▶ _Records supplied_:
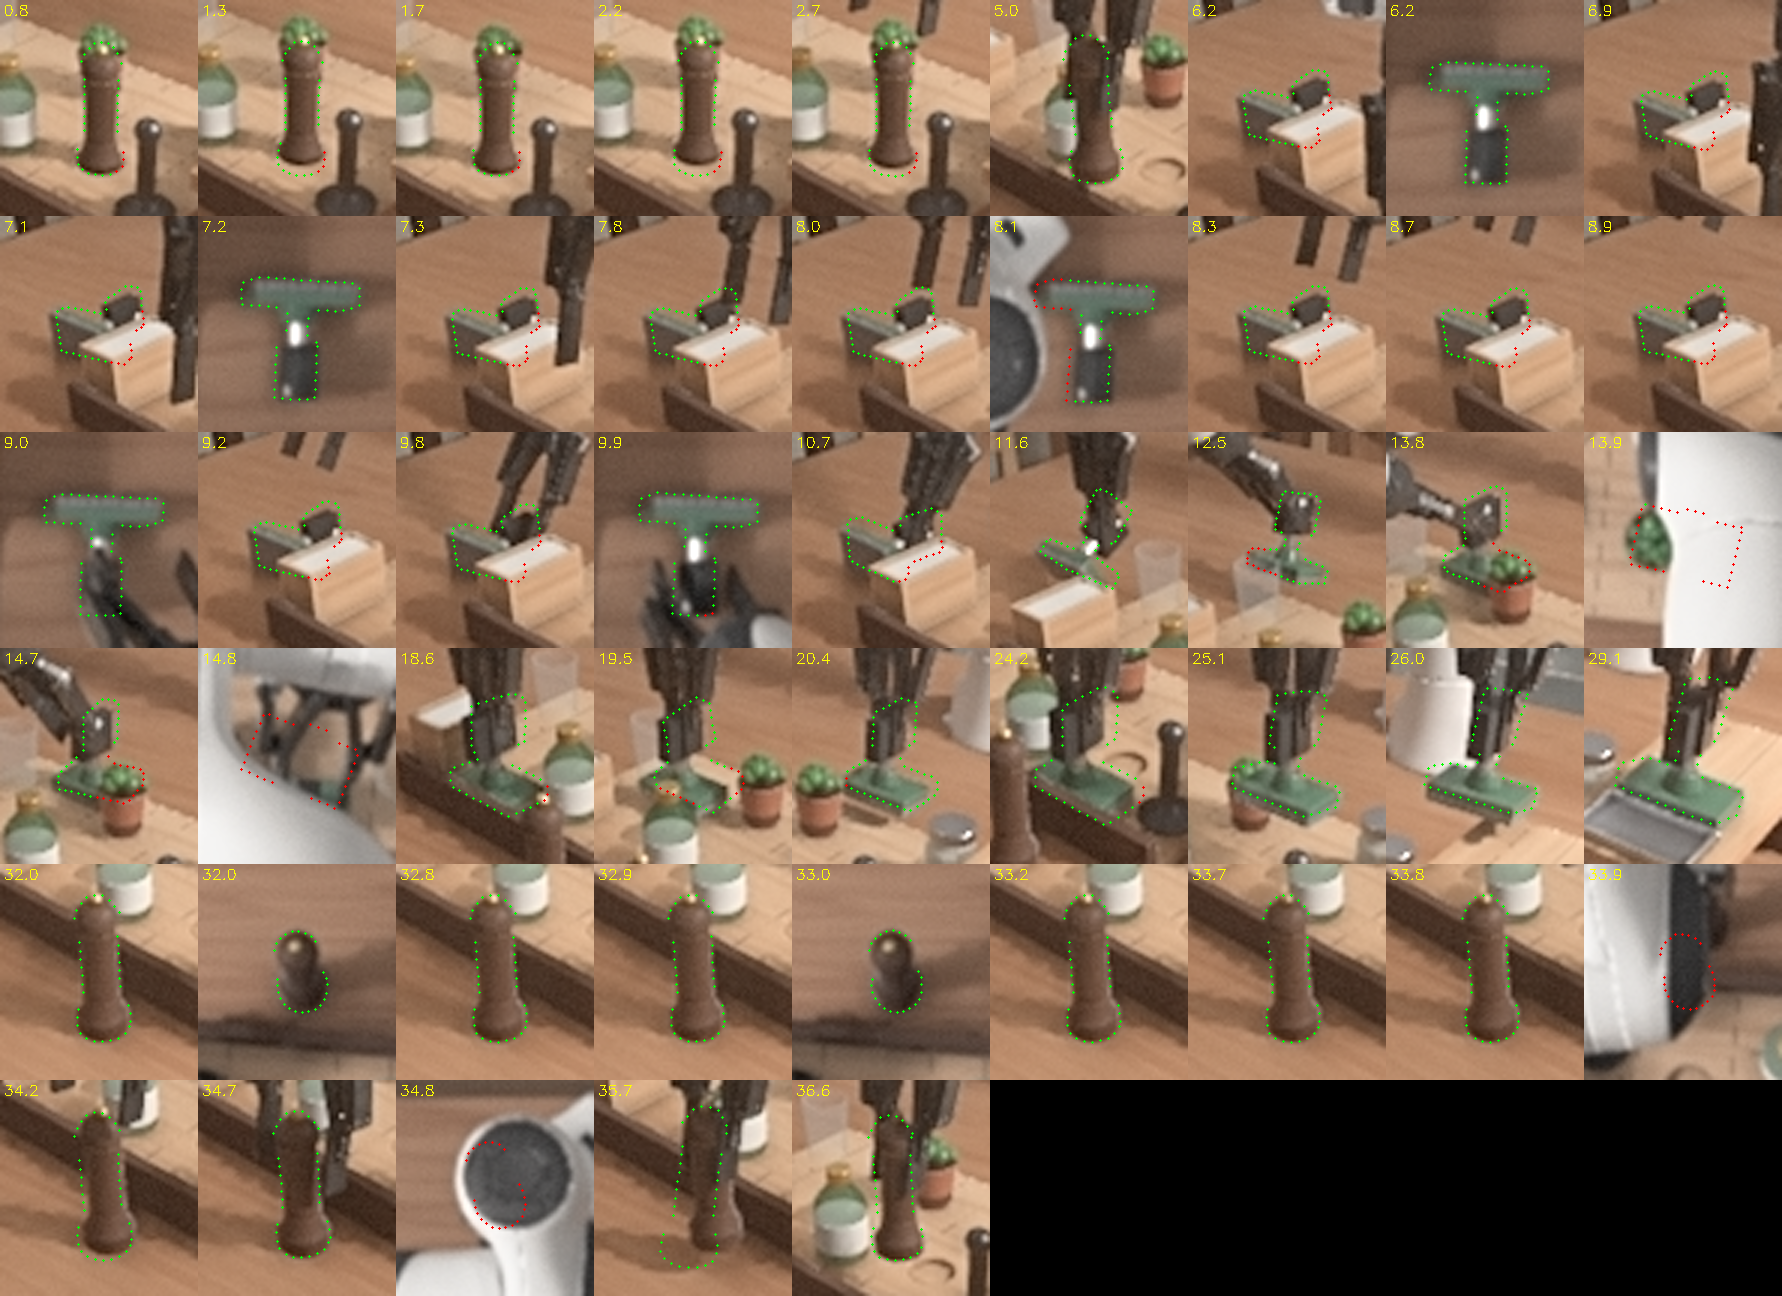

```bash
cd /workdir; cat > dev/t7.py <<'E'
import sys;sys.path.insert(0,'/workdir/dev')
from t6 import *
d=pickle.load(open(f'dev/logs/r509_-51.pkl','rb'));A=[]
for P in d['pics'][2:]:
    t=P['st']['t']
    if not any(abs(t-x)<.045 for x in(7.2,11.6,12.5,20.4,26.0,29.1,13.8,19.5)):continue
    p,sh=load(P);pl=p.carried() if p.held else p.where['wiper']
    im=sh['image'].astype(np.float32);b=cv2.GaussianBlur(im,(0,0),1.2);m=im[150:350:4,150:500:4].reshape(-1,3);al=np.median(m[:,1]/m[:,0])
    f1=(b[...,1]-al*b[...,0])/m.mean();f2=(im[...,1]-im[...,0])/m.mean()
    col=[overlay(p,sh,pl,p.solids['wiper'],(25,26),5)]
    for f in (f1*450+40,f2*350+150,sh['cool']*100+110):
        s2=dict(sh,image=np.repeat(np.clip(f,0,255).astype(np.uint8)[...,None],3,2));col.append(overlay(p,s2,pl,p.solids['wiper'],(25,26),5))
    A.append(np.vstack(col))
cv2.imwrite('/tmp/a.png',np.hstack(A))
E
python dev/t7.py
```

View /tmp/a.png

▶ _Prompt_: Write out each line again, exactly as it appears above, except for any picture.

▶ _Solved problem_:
```bash
cd /workdir; cat > dev/t7.py <<'E'
import sys;sys.path.insert(0,'/workdir/dev')
from t6 import *
d=pickle.load(open(f'dev/logs/r509_-51.pkl','rb'));A=[]
for P in d['pics'][2:]:
    t=P['st']['t']
    if not any(abs(t-x)<.045 for x in(7.2,11.6,12.5,20.4,26.0,29.1,13.8,19.5)):continue
    p,sh=load(P);pl=p.carried() if p.held else p.where['wiper']
    im=sh['image'].astype(np.float32);b=cv2.GaussianBlur(im,(0,0),1.2);m=im[150:350:4,150:500:4].reshape(-1,3);al=np.median(m[:,1]/m[:,0])
    f1=(b[...,1]-al*b[...,0])/m.mean();f2=(im[...,1]-im[...,0])/m.mean()
    col=[overlay(p,sh,pl,p.solids['wiper'],(25,26),5)]
    for f in (f1*450+40,f2*350+150,sh['cool']*100+110):
        s2=dict(sh,image=np.repeat(np.clip(f,0,255).astype(np.uint8)[...,None],3,2));col.append(overlay(p,s2,pl,p.solids['wiper'],(25,26),5))
    A.append(np.vstack(col))
cv2.imwrite('/tmp/a.png',np.hstack(A))
E
python dev/t7.py
```

View /tmp/a.png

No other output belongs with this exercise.